Clinkers To Clevers To Chance

According to current art-world mythology, artists are no longer alienated loners surrounded by H. L. Mencken's hostile booboisie. The new, better-adjusted postmodern artist is a Master of the Universe, at home with a sophisticated public and different from an investment banker only in visual inventiveness and slyly subversive politics. A symptom of this alleged new health is an appetite for working in groups, and an exhibition called "Team Spirit" surveys some recent results. (Organized by New York's Independent Curators, Inc., the show debuted at the Neuberger Museum in Purchase, N. Y. It opens next on Feb. 8 at the Cleveland Center for Contemporary Art and then travels to Vancouver, Miami, Charlotte, N.C., Davenport, Iowa, and St. Louis.)

The definition of a team in "Team Spirit" varies widely. Among the 26 American, Canadian and European combos are a married couple (Newton and Helen Mayer Harrison) and a nuclear family (Boyle Family). But there are also identical twins (Mike and Doug Starn), gay lovers (Martha Fleming and Lyne Lapointe), self-help groups (the Bronx's Tim Rollins + Kids of Survival) and fine arts platoons attached to larger multimedia cooperatives (Yugoslavia's IRWIN). Taken as a whole, their work is generally hip, flip, short on abstraction, heavy on irony and deep into the environment and art-about-art jokes. Almost all of it is complicated assemblage or installation sculpture. (Team players don't seem to go in much for you-sand-and-I'll-polish reductionism.) And it's as cocksure as an old Rooney-Garland musical. There's not a scintilla of Giacometti-like angst or Pollock-like self-doubt in the whole show.

The best piece is "The Third World War Ends" (1982-83), by a couple of Soviet emigres, Komar & Melamid. Although send-ups of heroic social-realist painting look a little more limp in the aftermath of the cold war than they did in the Brezhnev days of their origin, these two artists are old pros who know their craft. They augment a painting of a Russian soldier with a cape and gold sword holding a black child swathed in stars and stripes with an actual baby crib crushed by a beam. The combination tells us they're satirizing a repressive regime, not just a suffocating style. Among the offerings of younger artists, Kristin Jones and Andrew Ginzel's "Alkahest" (1990) a big skeletal globe cradling a clear glass plate of lush green leaves afloat in mineral oil - is a haunting sculptural poem about the fragility of the earth. And Seymour Likely's "The Unexpected Return of Blinky Palermo from the Tropics" (1989) is funny - but how can you miss with a bunch of plaster piglets in sunglasses and gold chains waiting for a lecturer to show up?

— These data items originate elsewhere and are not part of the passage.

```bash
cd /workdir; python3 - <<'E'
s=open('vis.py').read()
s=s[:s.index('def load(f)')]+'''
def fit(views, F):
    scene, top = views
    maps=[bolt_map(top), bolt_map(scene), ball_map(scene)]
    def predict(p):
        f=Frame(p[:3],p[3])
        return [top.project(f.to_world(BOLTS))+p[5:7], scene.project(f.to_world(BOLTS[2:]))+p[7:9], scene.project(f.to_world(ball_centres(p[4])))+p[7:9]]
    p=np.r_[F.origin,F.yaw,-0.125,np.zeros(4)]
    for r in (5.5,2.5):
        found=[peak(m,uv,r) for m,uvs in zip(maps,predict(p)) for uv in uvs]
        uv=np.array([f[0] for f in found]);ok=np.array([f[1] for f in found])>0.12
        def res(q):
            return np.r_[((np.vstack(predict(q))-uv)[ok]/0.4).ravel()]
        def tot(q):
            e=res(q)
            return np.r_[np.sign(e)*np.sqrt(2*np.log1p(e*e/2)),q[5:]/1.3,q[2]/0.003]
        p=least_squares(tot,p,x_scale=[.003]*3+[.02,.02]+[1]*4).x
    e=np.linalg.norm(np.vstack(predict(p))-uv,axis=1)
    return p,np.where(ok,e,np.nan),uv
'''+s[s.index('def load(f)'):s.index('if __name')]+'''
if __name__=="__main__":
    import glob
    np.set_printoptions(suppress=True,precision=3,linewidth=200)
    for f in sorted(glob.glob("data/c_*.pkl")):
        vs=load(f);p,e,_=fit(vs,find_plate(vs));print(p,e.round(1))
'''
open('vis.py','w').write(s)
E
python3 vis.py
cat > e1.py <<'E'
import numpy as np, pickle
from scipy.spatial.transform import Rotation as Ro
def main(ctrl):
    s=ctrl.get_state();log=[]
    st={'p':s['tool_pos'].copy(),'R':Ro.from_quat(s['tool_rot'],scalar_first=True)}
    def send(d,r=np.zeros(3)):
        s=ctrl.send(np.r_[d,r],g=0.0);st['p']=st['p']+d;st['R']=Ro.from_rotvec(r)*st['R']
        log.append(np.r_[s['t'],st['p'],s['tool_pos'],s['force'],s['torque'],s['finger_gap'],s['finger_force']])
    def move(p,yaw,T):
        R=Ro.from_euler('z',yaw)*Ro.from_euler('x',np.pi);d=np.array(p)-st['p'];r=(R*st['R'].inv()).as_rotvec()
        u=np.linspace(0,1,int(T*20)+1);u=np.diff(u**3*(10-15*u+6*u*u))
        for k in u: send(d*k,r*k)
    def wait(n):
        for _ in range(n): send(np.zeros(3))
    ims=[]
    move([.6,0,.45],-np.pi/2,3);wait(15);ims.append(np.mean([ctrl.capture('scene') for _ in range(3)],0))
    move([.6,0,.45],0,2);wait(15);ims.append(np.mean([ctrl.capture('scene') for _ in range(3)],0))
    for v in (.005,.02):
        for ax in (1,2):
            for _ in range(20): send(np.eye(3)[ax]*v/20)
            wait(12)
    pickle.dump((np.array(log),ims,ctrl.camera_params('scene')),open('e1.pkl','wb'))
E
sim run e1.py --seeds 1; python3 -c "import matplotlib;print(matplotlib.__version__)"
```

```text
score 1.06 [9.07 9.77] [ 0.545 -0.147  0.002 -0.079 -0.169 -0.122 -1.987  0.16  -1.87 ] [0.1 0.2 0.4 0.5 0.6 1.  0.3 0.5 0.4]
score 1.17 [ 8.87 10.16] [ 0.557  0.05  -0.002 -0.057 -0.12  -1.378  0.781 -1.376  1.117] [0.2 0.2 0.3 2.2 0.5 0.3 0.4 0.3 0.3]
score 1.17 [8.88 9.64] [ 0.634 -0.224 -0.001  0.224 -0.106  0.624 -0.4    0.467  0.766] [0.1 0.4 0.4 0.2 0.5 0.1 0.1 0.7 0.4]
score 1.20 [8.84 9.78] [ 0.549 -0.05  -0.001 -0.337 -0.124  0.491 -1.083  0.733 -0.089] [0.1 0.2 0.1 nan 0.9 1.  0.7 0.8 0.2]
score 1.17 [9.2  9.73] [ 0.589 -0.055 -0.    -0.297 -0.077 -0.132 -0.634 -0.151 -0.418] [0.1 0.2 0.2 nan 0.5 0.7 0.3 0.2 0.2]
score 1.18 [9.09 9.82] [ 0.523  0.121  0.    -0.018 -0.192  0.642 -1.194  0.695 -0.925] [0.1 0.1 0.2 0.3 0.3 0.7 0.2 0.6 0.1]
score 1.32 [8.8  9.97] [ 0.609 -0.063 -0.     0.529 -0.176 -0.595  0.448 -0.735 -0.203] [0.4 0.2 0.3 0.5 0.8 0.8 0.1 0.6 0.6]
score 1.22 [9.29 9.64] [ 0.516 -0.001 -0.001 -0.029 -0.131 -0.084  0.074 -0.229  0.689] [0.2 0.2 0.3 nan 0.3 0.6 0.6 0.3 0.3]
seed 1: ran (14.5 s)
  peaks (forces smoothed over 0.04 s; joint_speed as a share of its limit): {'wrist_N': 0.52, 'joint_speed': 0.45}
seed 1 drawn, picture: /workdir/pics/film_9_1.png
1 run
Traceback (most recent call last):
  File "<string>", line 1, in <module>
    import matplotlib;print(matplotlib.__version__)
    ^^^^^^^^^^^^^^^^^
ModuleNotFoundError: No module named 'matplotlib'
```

"Team Spirit" has, however, too few pieces this good. Much of the show veers toward ponderous and overloaded art that aims to mean something by touching on everything. IRWIN huffs and puffs to come up with "L'Etat" (1988). It's an enormous light box - with a photo of business-suited male artists and a nude female on one side and self-portraits of old masters embedded in gold leaf on the other - underpinned by some oily, ominous revolving gears. Let's see: repression of women artists, check; a false art history of celebrities, check, and the nasty machinations of the international art world, double check. Very correct, but very cute. "Proposal for North Carolina Museum of Art" (1989) by Kate Ericson and Mel Ziegler is, on the other hand, insufferably patronizing. The model in the show features a row of toy farm equipment, but the finished piece in Raleigh would require full-size vehicles, painted bronze, to be returned to real farmers when the installation is over. The artists must figure the Carolina locals will relate to that. (Where's Jesse Helms when you really need him?)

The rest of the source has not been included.